Cuba aceptó reabrir las negociaciones con Estados Unidos sobre migración y el envío directo de correo, una nueva señal del deshielo, que tiene lugar en vísperas de una cumbre de la Organización de Estados Americanos, OEA, en la que el caso cubano dominará las conversaciones. El jefe de la Sección de Intereses cubana en Washington, Jorge Bolaños, transmitió ayer a altos funcionarios estadounidenses documentos que estipulan que Cuba espera "reiniciar conversaciones sobre migración" y "el servicio de correo directo", expresó hoy un alto funcionario del departamento de Estado que se mantuvo en el anonimato.

Pero, agregó, ambos Estados aún deben decidir el lugar y las fechas adecuados para reanudar esas negociaciones suspendidas en 2003. La cuestión migratoria es decisiva en momentos en que miles de cubanos eligen cada año tomar el camino del éxodo a Estados Unidos, incluso a riesgo de su vida. Estados Unidos propuso a Cuba en mayo reanudar las conversaciones sobre inmigración y el correo directo, indicó el alto funcionario estadounidense, quien precisó que la correspondencia es transmitida desde hace años a través de terceros países.

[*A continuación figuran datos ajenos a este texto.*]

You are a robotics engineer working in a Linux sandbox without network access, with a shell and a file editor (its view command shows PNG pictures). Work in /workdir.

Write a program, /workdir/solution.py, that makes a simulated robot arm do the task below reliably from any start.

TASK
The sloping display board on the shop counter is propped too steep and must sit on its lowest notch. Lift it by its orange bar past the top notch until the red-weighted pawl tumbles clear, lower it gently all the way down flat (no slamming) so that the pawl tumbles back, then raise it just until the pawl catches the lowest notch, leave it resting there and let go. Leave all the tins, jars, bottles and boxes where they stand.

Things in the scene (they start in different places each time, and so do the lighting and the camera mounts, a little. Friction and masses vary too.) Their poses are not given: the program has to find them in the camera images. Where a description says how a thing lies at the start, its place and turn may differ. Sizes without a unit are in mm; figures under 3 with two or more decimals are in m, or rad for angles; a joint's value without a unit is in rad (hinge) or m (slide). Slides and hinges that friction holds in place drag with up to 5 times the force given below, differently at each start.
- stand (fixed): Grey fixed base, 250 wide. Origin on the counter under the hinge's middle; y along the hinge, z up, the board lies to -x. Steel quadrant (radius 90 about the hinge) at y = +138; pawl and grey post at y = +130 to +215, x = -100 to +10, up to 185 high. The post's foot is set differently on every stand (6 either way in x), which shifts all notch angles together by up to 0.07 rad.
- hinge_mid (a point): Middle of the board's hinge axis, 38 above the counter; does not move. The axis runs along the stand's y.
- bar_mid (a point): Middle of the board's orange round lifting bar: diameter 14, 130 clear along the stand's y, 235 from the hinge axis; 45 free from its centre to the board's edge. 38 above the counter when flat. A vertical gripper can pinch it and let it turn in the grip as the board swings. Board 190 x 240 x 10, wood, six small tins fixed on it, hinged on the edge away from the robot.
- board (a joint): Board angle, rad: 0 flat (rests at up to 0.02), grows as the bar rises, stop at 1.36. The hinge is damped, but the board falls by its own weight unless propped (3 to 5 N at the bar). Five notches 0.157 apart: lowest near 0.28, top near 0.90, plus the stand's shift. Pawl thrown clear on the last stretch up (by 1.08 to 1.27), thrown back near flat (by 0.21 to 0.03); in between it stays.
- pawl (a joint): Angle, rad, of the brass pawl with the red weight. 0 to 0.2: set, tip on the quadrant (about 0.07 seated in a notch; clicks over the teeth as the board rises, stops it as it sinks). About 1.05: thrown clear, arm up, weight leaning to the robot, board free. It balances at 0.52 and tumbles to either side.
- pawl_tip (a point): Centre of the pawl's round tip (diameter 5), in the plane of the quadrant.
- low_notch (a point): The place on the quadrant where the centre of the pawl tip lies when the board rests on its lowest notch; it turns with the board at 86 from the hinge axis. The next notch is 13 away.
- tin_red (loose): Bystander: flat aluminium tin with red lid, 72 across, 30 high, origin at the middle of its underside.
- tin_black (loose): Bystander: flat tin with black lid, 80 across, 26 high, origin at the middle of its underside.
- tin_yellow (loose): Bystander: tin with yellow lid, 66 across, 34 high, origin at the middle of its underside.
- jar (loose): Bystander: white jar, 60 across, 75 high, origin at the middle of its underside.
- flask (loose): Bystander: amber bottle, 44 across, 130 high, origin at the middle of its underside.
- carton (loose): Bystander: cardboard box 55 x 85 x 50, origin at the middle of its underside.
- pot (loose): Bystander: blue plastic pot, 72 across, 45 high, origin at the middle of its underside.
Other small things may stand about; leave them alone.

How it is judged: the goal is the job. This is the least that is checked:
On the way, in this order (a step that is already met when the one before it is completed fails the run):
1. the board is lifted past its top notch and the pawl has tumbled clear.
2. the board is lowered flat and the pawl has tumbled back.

El funcionario afirmó asimismo que los cubanos se habían mostrado dispuestos a explorar otras áreas de diálogo como "la lucha contra las drogas, la lucha contra el terrorismo y las previsiones ante catástrofes naturales". Estas iniciativas son "positivas" y representan "un paso adelante", apuntó el funcionario estadounidense. Desde su llegada a la Casa Blanca, el presidente estadounidense, Barack Obama, ordenó levantar las restricciones a viajes y transferencias de dinero de los cubano-estadounidenses a Cuba, marcando así una primera flexibilización de la política estadounidense sobre el tema. El levantamiento del embargo económico, no obstante, no parece estar en la agenda.

Asamblea de la OEA en Honduras dominada por retorno de Cuba
Esta nueva señal de acercamiento tiene lugar cuando el orden del día de la cumbre que reúne a los 35 países de la OEA el martes en Honduras estará dominada por la cuestión del retorno de Cuba a su seno. La secretaría de Estado norteamericana, Hillary Clinton, asistirá a la misma. Es la primera vez en décadas que la OEA estudiará seriamente el tema, a pesar de que las divergencias aparecidas durante las reuniones preparatorias no permiten augurar resultados concretos.

La mayoría de los países latinoamericanos piden la revocación inmediata y sin condiciones de la resolución de 1962 que excluyó a Cuba a causa de su viraje marxista-leninista, pero Washington rechaza cualquier retorno de la isla mientras no muestre señales de apertura democrática y de respeto a las libertades. La propia Cuba aseguró el viernes que nunca aceptará volver a integrar el "cadáver político" que considera es la OEA y preconizó la creación de una nueva organización sin Estados Unidos.

A pesar de este rechazo, expertos estadounidenses estiman que algunos países de la OEA quieren utilizar esta cuestión para obtener el levantamiento del embargo impuesto a Cuba. "Esto será un desafío complejo para Hillary Clinton", estimó Michael Shifter, experto en el centro de reflexión Diálogo Interamericano. "Siento que el equipo de Obama está un poco nervioso. Son conscientes de que Cuba es un terreno minado", finalizó.